Mercury Plains, 2016.
Directed by Charles Burmeister.
Starring Scott Eastwood, Nick Chinlund and Angela Sarafyan.
SYNOPSIS:
Mitch, jobless and drifting, accepts an offer by an undercover FBI paramilitary officer over the Mexican border to join his crew taking out the drug trade. He soon however begins to question his motives…
Scott Eastwood seems perennially like one of those leading men who will forever live in the shadow of their iconic, vaunted fathers, or at least he’s certainly likely to end up that way if he keeps spearheading leaden, stodgy fodder like Mercury Plains. Pitched by writer-director Charles Burmeister, in his second picture after 2008’s Columbus Day, as a searing, smoky and quiet trek into the black heart of the Mexican drug cartel trade via an undercover team of edgy Feds, the result ends up being little of the sort. Despite being demonstrably low budget, it’s also low on wit, originality or incident, with Burmeister attempting to immerse you first in the slow-burn conventions of the genre he’s echoing, and worrying about character or script second. He has clear aspirations for what he’s attempting to evoke here, and there are without doubt themes and beats he wants to hit – he simply misses almost every mark.

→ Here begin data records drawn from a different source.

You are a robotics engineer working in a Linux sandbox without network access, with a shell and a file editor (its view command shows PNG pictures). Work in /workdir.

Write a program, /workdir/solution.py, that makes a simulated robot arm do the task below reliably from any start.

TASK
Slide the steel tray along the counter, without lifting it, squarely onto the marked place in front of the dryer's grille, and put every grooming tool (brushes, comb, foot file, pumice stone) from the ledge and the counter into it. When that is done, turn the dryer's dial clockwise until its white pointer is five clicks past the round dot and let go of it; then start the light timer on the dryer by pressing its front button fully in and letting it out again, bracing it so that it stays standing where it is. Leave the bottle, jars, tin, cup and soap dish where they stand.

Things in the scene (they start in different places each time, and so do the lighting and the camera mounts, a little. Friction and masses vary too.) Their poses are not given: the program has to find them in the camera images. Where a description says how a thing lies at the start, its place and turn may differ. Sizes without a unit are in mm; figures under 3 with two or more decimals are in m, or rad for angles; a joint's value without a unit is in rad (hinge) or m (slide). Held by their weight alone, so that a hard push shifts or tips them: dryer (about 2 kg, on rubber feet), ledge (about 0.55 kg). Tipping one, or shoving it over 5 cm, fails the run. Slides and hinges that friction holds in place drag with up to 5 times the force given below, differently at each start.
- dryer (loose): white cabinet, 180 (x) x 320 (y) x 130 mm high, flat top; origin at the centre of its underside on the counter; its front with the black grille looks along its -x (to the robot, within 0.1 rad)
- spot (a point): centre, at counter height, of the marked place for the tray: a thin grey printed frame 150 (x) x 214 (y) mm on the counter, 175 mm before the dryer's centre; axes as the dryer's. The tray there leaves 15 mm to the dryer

Right from the off, Eastwood’s Mitch is positioned as the quiet drifter, lacking any purpose in the back-end of middle America, unable to get even a menial job and watching the entire town wilt around him. Burmeister is visibly looking for the son to evoke the father, for Scott to channel Clint as he’s hustled on a trip across the border by a Mexican pimp after a buddy (who we never see again) bails on paying for the hooker he hired. In Eastwood’s defence, the problems don’t lie with him; while he naturally lacks his father’s iconic charisma, he’s a perfectly able leading man, he’s just given almost zero characterisation as Mitch beyond looking broody, intense and frequently being referred to as “a man of few words”. We get his plight, we understand why he takes the offer of sleazy, enigmatic paramilitary ‘The Captain’ (played by the ever-entertaining Nick Chinlund), but we don’t particularly care.
Burmeister in his defence does attempt to explore an interesting concept once Mitch starts riding with the Captain—under the pretense of being an undercover FBI officer taking down the Mexican drug trade—as we see the entire unit is largely made up of stray teenagers, all being taught how to fire guns and take lives for a cause Mitch comes to realise is little more than highway robbery. There is potential for interesting commentary on the exploitation of these young men, but Burmeister doesn’t have the script or the budget to realistically convey it well; everything just ends up delivered in hard-boiled fashion, or not delivered at all. He also falls back on stock clichés – hackneyed dialogue and some enormously bland and amateurish action sequences (not even the sound effects appear to have been applied properly) which make the piece difficult to take seriously or invest in. By the climactic act, which after endless meandering conversations and painful attempts to engender sexual tension between Eastwood and Angela Sarafyian’s Latin temptress Alyssa, even though Burmeister attempts to draw out a trial by endurance for Mitch, it all ends up with Chinlund gainfully attempting to sell an incredibly nonsensical, quasi-religious speech before we’re blessedly put out of our misery.
For the final scene, Mercury Plains then struggles to deliver an emotional payoff both for Mitch and the picture thematically, but once again it feels as though the script has no idea how to adequately convey what it’s trying to say. Charles Burmeister should perhaps put his toys back in the box, or at least do another semester at film school; plodding, amateurish direction, making little use of the admittedly meagre budget; rote and tired action beats which barely register as such, and either melodramatic or on the opposite end of the scale, undercooked dialogue in a script which barely feels formed. Scott Eastwood, if he wishes even to touch a glimpse of his father’s success, needs to choose his projects more carefully than this.